Central Valley School District to Launch Collaboration Time
Adjusted Schedule Allows Teachers to Focus on Student Learning
6/19/2006
Central Valley School District is implementing the next step in a series of continuous improvement initiatives to strengthen student learning and teaching. Beginning in the 2006/07 school year, all district schools will have one hour of dedicated time each week for collaboration, forming a foundation for the creation of Professional Learning Communities (PLCs) within the district’s neighborhood schools.
During collaboration time, school professionals will be working in teams using assessment data to evaluate student learning and intervening as a team when they find students are not learning or are excelling. Collaboration time allows school professionals to share ideas for instructional improvement, giving students access to the strengths of all teachers. As school professionals work together, instead of in isolation, a sense of shared responsibility and accountability is created, focused on the success of each student.

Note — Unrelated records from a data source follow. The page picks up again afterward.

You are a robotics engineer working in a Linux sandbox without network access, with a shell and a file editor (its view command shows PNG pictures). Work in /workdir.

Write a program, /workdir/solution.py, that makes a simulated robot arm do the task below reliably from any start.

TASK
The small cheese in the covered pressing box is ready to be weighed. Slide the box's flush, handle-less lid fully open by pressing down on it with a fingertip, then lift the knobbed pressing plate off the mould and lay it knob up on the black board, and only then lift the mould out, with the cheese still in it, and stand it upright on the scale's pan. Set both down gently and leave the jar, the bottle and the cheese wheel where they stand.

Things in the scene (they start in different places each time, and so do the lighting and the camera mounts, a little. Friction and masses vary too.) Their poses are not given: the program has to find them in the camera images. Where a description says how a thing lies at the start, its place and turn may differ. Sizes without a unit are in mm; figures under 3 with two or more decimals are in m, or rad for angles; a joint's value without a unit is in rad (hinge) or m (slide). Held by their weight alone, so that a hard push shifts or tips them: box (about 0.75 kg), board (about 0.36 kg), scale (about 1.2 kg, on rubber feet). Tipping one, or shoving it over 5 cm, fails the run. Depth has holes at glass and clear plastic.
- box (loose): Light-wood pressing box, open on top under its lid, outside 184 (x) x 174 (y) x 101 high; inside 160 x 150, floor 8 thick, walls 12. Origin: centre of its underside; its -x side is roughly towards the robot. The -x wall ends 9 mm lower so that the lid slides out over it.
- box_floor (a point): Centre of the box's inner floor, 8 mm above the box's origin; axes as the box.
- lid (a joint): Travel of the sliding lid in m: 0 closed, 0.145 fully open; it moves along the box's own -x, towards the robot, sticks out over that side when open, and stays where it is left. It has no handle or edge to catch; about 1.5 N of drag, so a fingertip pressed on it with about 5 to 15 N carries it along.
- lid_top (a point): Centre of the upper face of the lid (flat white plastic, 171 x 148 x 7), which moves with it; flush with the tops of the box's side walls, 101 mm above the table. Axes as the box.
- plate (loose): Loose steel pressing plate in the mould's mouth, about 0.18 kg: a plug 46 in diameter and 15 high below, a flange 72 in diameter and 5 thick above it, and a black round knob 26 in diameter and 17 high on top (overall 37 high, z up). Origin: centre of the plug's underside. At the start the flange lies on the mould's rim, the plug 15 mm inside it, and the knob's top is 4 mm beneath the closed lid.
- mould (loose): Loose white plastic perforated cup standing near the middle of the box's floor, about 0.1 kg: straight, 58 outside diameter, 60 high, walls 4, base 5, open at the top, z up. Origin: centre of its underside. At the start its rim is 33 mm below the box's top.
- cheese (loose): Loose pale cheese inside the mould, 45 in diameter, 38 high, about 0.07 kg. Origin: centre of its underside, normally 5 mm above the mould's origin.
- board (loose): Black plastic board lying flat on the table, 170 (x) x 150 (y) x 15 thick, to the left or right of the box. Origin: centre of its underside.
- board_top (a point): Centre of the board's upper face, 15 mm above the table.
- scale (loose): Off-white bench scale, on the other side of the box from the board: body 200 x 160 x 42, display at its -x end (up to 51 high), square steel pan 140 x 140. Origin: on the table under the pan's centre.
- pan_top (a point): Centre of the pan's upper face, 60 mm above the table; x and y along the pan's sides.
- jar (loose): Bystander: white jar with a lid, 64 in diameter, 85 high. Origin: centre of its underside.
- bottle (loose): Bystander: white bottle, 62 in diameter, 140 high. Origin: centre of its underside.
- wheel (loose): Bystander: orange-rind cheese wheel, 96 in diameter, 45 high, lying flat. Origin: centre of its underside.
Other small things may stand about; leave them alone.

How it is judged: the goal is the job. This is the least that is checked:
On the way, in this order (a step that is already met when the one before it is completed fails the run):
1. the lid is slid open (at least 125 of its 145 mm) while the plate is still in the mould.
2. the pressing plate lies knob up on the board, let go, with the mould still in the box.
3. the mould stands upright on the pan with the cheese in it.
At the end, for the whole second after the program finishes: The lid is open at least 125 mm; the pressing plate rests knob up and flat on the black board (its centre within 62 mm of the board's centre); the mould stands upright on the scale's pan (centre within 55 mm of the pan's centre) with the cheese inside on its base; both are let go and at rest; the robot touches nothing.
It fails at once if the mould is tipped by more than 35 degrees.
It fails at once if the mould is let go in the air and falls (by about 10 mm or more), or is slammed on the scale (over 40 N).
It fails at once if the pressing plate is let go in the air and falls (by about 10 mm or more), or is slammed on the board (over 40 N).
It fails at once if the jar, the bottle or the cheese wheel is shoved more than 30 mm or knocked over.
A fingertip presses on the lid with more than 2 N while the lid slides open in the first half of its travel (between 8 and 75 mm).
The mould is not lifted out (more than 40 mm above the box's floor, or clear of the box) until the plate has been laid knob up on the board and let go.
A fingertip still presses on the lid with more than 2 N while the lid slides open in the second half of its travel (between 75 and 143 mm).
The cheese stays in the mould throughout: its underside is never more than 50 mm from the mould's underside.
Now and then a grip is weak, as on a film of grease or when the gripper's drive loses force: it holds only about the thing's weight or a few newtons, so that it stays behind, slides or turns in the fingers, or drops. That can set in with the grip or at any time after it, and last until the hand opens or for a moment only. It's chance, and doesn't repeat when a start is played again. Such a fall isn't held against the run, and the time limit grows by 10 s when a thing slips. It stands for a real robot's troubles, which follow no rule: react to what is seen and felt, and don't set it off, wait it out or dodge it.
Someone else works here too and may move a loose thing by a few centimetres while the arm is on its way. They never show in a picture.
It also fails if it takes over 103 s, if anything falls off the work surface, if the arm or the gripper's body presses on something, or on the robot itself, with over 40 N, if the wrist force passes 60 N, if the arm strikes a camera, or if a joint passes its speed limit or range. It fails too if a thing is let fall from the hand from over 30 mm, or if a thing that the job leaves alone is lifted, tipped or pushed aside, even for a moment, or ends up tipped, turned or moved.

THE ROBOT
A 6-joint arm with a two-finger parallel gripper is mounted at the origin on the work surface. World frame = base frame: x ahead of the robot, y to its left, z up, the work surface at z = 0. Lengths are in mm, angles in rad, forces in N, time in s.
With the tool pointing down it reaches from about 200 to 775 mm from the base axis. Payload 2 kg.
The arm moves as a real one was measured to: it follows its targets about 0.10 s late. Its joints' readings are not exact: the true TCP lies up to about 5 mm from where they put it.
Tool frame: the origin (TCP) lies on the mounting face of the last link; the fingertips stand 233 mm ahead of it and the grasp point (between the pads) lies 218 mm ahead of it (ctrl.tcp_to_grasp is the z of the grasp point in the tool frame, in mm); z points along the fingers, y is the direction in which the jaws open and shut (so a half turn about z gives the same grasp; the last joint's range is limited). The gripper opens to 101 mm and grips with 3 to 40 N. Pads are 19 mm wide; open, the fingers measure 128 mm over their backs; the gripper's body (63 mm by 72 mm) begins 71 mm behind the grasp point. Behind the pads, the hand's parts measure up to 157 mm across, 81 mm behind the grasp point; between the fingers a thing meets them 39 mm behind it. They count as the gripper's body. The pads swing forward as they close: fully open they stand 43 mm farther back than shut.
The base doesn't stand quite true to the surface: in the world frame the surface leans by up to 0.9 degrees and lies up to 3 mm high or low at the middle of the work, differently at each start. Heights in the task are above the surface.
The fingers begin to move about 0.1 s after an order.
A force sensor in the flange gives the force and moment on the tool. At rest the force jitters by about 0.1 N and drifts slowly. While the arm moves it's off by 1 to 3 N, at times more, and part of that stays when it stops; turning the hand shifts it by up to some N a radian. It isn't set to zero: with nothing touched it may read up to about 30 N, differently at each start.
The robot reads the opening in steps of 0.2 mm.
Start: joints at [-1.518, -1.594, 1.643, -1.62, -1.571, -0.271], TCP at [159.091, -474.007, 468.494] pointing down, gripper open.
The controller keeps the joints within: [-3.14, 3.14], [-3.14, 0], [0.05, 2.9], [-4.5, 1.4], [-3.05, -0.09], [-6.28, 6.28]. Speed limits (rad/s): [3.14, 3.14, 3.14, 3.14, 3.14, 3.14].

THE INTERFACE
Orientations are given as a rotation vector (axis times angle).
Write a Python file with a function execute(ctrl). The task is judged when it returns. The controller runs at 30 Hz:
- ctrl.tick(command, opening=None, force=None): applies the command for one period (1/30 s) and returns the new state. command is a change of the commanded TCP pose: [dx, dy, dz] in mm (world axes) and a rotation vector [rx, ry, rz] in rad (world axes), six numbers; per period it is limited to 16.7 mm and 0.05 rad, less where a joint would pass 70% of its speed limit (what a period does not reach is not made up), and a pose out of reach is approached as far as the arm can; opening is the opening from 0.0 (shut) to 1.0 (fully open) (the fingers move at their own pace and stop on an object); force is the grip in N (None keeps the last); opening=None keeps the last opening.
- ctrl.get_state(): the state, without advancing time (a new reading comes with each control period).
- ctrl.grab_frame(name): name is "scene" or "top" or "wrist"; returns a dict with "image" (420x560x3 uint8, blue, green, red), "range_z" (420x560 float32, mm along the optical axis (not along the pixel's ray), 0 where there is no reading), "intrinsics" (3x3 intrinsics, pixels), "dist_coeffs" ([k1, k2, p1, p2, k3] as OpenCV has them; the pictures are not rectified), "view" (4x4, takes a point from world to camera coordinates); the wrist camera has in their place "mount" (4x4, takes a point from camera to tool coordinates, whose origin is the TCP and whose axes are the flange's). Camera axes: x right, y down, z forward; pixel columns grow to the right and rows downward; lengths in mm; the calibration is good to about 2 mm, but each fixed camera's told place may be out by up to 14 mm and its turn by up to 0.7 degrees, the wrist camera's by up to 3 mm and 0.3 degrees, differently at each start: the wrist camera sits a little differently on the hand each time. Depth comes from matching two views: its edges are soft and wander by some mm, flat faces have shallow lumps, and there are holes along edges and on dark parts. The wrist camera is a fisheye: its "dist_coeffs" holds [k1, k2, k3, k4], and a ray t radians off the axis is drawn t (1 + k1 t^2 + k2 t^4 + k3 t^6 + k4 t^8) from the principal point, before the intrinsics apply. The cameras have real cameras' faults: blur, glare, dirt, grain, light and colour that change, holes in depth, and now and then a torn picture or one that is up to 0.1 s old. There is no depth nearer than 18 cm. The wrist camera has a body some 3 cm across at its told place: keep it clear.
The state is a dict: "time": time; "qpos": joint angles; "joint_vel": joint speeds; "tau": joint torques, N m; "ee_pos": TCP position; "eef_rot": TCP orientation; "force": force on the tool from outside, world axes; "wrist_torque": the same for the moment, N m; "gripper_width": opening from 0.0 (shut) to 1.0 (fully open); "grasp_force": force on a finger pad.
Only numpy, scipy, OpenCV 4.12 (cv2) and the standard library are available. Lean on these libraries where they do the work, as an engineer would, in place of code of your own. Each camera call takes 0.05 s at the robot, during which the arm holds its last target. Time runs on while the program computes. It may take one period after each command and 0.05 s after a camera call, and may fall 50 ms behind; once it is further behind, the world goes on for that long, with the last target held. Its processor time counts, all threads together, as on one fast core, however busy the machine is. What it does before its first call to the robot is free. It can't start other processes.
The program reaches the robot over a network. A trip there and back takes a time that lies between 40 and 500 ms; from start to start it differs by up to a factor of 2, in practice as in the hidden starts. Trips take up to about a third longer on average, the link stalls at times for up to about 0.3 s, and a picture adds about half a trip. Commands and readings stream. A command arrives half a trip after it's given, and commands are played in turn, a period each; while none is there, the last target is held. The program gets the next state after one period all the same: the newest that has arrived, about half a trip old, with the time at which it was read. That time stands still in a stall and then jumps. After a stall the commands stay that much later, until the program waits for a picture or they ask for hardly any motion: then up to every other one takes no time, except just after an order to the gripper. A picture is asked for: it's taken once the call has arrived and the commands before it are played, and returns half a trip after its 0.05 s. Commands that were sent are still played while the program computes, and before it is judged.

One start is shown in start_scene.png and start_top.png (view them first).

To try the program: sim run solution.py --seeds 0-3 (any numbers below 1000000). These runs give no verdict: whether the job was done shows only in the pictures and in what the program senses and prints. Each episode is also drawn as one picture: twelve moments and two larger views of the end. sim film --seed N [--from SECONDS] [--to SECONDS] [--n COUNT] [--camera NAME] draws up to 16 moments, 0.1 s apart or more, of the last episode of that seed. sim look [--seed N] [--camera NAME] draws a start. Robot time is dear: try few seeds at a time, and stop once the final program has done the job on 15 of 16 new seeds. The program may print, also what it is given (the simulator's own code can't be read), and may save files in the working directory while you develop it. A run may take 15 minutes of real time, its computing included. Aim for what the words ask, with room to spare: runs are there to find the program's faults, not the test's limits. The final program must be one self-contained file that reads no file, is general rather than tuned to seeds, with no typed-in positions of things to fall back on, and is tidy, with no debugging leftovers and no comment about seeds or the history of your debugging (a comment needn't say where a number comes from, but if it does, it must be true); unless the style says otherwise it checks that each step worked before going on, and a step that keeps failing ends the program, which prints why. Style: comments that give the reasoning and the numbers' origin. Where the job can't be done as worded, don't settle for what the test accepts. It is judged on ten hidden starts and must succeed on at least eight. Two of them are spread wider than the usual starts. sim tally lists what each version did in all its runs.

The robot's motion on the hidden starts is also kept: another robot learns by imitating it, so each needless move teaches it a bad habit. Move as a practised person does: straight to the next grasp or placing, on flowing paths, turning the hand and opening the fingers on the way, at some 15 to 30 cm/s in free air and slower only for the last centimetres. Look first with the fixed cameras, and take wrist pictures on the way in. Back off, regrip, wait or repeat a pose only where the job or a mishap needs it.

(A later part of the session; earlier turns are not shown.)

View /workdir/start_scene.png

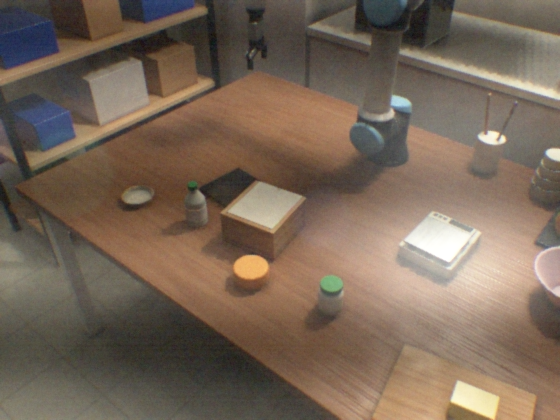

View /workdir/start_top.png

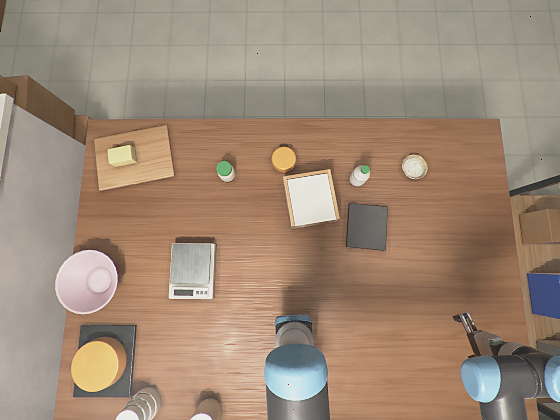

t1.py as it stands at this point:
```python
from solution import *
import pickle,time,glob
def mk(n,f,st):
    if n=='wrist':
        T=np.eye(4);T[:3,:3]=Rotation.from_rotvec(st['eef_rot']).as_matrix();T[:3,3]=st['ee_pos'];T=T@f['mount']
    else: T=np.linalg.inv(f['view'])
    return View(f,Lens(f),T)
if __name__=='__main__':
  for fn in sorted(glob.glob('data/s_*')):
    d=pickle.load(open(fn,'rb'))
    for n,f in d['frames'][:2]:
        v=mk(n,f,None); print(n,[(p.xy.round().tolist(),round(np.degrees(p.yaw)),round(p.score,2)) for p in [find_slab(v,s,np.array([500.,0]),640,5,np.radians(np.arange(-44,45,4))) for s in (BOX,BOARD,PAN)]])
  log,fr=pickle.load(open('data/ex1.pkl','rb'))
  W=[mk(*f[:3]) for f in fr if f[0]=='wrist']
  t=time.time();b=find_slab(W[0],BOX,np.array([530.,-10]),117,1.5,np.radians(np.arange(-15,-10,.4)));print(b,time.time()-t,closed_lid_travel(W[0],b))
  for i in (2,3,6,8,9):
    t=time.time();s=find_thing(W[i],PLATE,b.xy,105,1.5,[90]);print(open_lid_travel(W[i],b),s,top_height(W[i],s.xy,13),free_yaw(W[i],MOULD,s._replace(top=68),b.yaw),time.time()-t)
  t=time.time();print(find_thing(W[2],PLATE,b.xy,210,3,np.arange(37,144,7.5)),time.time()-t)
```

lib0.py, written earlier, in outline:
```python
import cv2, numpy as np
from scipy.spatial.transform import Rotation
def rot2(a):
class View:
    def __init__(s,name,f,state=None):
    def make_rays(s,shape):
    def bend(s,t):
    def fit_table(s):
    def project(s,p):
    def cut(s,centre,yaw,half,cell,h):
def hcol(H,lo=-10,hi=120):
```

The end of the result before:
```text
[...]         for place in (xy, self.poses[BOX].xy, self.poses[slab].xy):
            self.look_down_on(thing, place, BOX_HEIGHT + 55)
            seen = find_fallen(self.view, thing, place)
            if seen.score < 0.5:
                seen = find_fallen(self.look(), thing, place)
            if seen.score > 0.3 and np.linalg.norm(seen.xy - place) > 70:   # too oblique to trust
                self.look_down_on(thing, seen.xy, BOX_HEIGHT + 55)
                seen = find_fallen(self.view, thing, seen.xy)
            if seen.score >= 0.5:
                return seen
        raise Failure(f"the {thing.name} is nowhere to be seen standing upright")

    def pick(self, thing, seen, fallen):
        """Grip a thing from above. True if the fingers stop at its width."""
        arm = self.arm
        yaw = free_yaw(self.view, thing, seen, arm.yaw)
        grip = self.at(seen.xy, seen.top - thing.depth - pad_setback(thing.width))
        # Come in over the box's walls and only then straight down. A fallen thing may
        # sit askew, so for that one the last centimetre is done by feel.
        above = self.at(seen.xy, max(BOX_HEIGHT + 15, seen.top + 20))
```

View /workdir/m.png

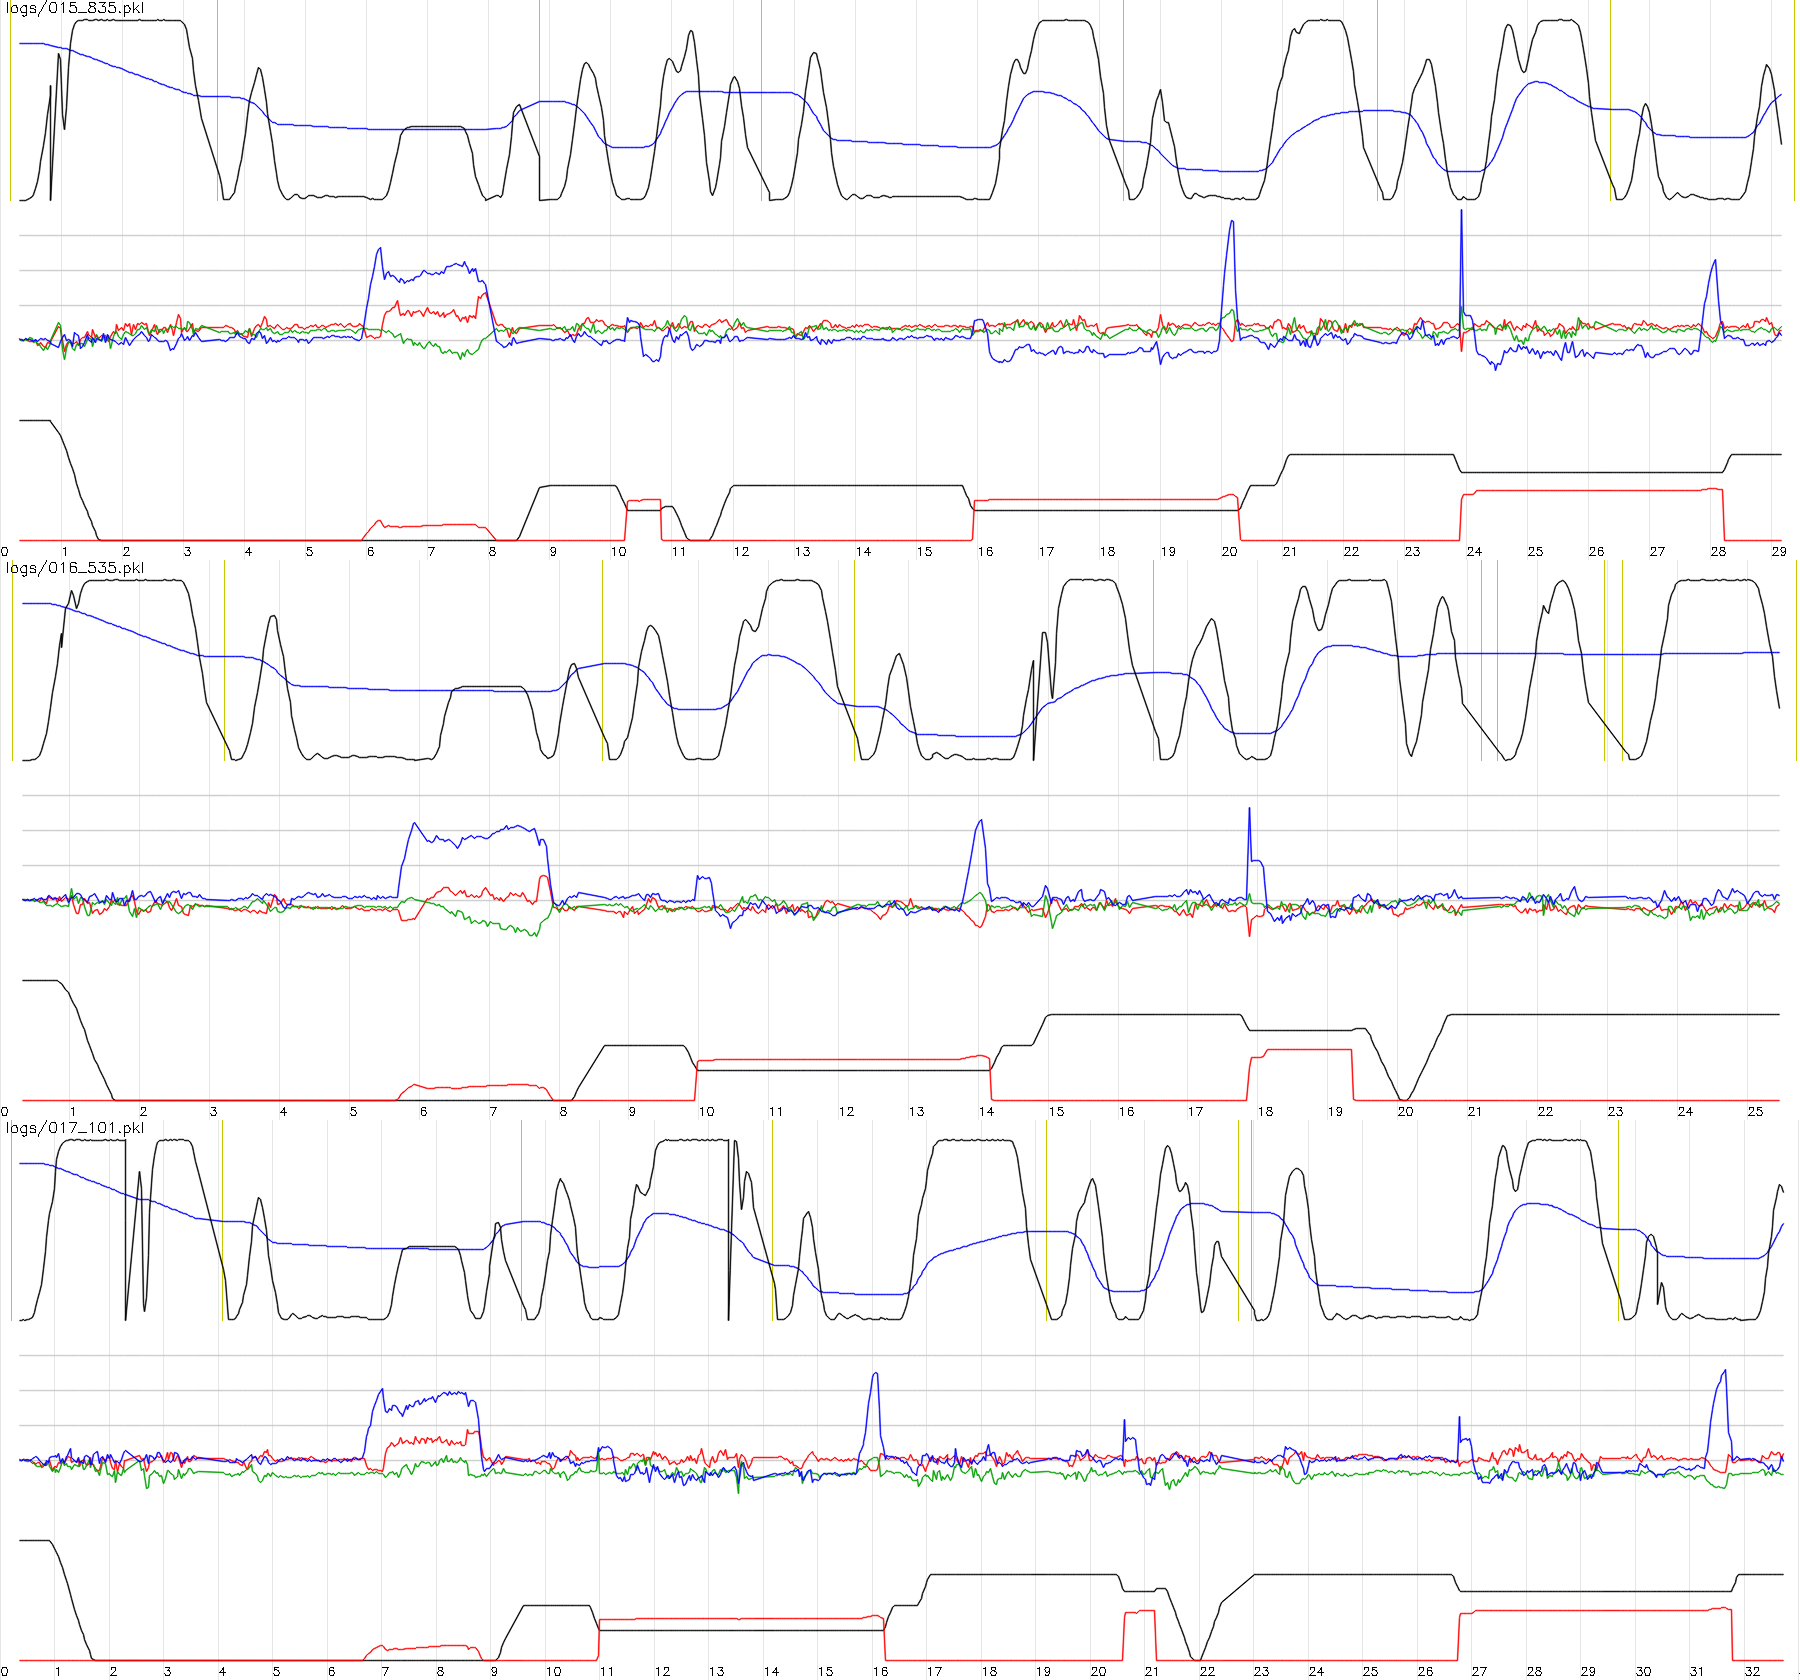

“Collaboration time will permit teachers with a regular, uninterrupted time to work in core unit teams, evaluating student data to provide a more diagnostic review of a child’s learning,” explained Dave Bouge, principal of Bowdish Middle School, who has successfully used collaboration to produce dramatic improvements in student learning in another Central Valley school. “Teaching is a science, not an art form. We use pre- and post-assessments as diagnostic tools to evaluate a child’s learning. We need to prove students have learned or go back and adjust our instruction to make sure they do.”
Collaboration time will be built into the schedules of Central Valley elementary and middle schools with a one-hour late start for students on Thursday mornings, beginning September 14, 2006. The district’s high schools built collaboration time into their schedules nearly two years ago, with a one hour late start on two mornings each week.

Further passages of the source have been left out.